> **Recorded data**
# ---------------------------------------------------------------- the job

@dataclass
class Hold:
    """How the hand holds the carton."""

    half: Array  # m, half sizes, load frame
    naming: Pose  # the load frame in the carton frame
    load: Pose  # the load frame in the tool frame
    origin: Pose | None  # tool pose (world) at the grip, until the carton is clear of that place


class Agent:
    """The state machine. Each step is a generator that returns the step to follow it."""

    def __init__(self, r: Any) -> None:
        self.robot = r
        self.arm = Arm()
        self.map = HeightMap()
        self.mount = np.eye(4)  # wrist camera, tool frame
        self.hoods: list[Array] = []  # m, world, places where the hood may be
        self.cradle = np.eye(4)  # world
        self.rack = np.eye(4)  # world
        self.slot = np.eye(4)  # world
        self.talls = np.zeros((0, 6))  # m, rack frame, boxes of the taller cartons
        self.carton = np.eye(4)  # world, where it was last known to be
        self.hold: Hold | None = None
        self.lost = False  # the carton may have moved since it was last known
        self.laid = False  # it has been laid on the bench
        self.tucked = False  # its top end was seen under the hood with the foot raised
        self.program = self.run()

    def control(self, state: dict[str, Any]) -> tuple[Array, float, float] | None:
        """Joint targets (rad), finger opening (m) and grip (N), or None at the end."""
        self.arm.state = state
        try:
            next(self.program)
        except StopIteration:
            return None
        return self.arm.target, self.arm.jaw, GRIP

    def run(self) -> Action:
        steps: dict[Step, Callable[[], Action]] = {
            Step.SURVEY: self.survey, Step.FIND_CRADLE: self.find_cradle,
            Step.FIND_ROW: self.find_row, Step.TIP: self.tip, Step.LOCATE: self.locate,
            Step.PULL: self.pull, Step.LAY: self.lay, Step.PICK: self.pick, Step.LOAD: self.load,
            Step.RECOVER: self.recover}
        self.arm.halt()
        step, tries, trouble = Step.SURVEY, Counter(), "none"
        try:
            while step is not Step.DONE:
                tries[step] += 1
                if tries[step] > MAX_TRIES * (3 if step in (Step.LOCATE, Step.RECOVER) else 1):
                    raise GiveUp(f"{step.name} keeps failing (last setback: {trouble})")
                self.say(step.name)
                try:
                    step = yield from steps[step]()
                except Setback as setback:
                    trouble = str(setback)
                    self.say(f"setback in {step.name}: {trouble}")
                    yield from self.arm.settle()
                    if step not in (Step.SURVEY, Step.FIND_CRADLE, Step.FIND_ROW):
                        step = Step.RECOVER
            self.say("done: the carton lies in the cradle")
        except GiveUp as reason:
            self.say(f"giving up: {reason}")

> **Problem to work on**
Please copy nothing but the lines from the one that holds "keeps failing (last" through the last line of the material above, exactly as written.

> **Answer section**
                    raise GiveUp(f"{step.name} keeps failing (last setback: {trouble})")
                self.say(step.name)
                try:
                    step = yield from steps[step]()
                except Setback as setback:
                    trouble = str(setback)
                    self.say(f"setback in {step.name}: {trouble}")
                    yield from self.arm.settle()
                    if step not in (Step.SURVEY, Step.FIND_CRADLE, Step.FIND_ROW):
                        step = Step.RECOVER
            self.say("done: the carton lies in the cradle")
        except GiveUp as reason:
            self.say(f"giving up: {reason}")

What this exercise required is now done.